The controller is applied using operational amplifiers ($I{C}_2$). The compensation ramp and clock signals are generated using an $LM555$($I{C}_4$). The amplitude of the compensation ramp is adjusted with a span resistor $R_{span}$, and $V_B$ compensates for the offset. Constants $k_p$ and $k_i$ are associated with the PI controller and are obtained from $R_2$, $R_3$, $R_4$ and $C_3$. The measured signals are scaled to $0.196$ from voltage gains ($A_{g_1}$ and $A_{g_2}$). Constant $G_v$ is given by voltage divider $R_b/(R_a+R_b)$.

Four experiments employed to validate the results shown in the previous section were carried out. All figures of the experimental results show reference current $I_c^{*}$, primary coil current $i_p$, secondary coil current $i_s$ and output voltage $V_{out}$. Therefore, the output voltage and current in the secondary coil are scaled by a factor of 10. The reference current and the current in the primary coil are scaled by a factor of $0.196$, as mentioned above.

For $V_{ref}=100$ V (the load resistance is fixed at $R=200\Omega$; see Table 2), two values of slope compensation are tuned: $A_r=1.8$ A and $A_r=2.2$ A. When $A_r=1.8$ A, the limit set is a Period-2 orbit, as is shown in Figure 8a, but when the ramp compensation increases to $A_r=2.2$ A, it converts to a Period-1 orbit (Figure 8b).

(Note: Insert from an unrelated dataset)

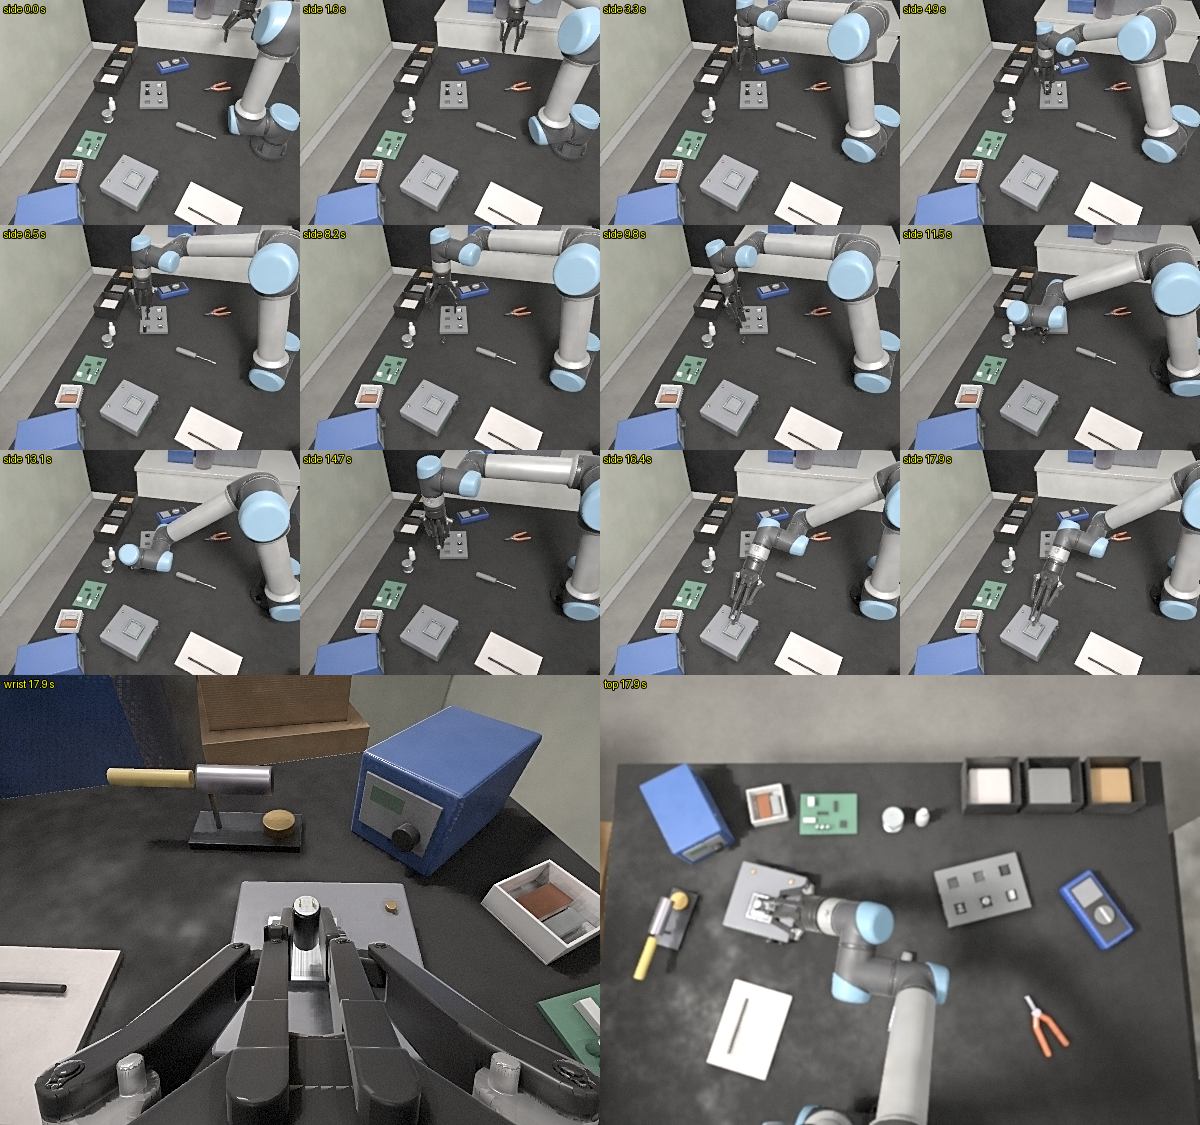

For the second experiment, $V_{ref}=120$ V. In a similar way, two values of slope compensation are tuned: $A_r=3$ A and $A_r=3.4$ A. The behaviors of $I_c^{*}$, $i_p$, $i_s$ and $V_{out}$ are shown in Figure 9a,b. For $A_r=3$ A, a high-period orbit appears, and for $A_r=3.4$ A, the Period-1 orbit is stable. These results complement information provided by Equation (28), and the formula can be used to tune the slope of the compensation ramp.

5. Conclusions

This paper enhances the knowledge of the controller design for a boost-flyback converter, which is currently a topic of study.

To achieve high gains with a stable Period-1 orbit when a boost-flyback converter is used, it is necessary to add a compensation ramp to the design. In this work, an analytical expression for computing the value of the compensation ramp slope is presented and mathematically proven. For gains of greater than six, the approach given in this paper has an error of less than $5\%$.

In general, the results of the equation derived from our computations agree with those of experiments, with minor discrepancies in exact solutions observed for gains of less than six, mainly because certain assumptions are too strong to apply to the real system, and these are not included in the model for the sake of simplicity. This difference is negligible for high step-up gains, for which our approach offers the major benefit of using a formula that guarantees stability while preventing overcompensation and the use of very complex computations.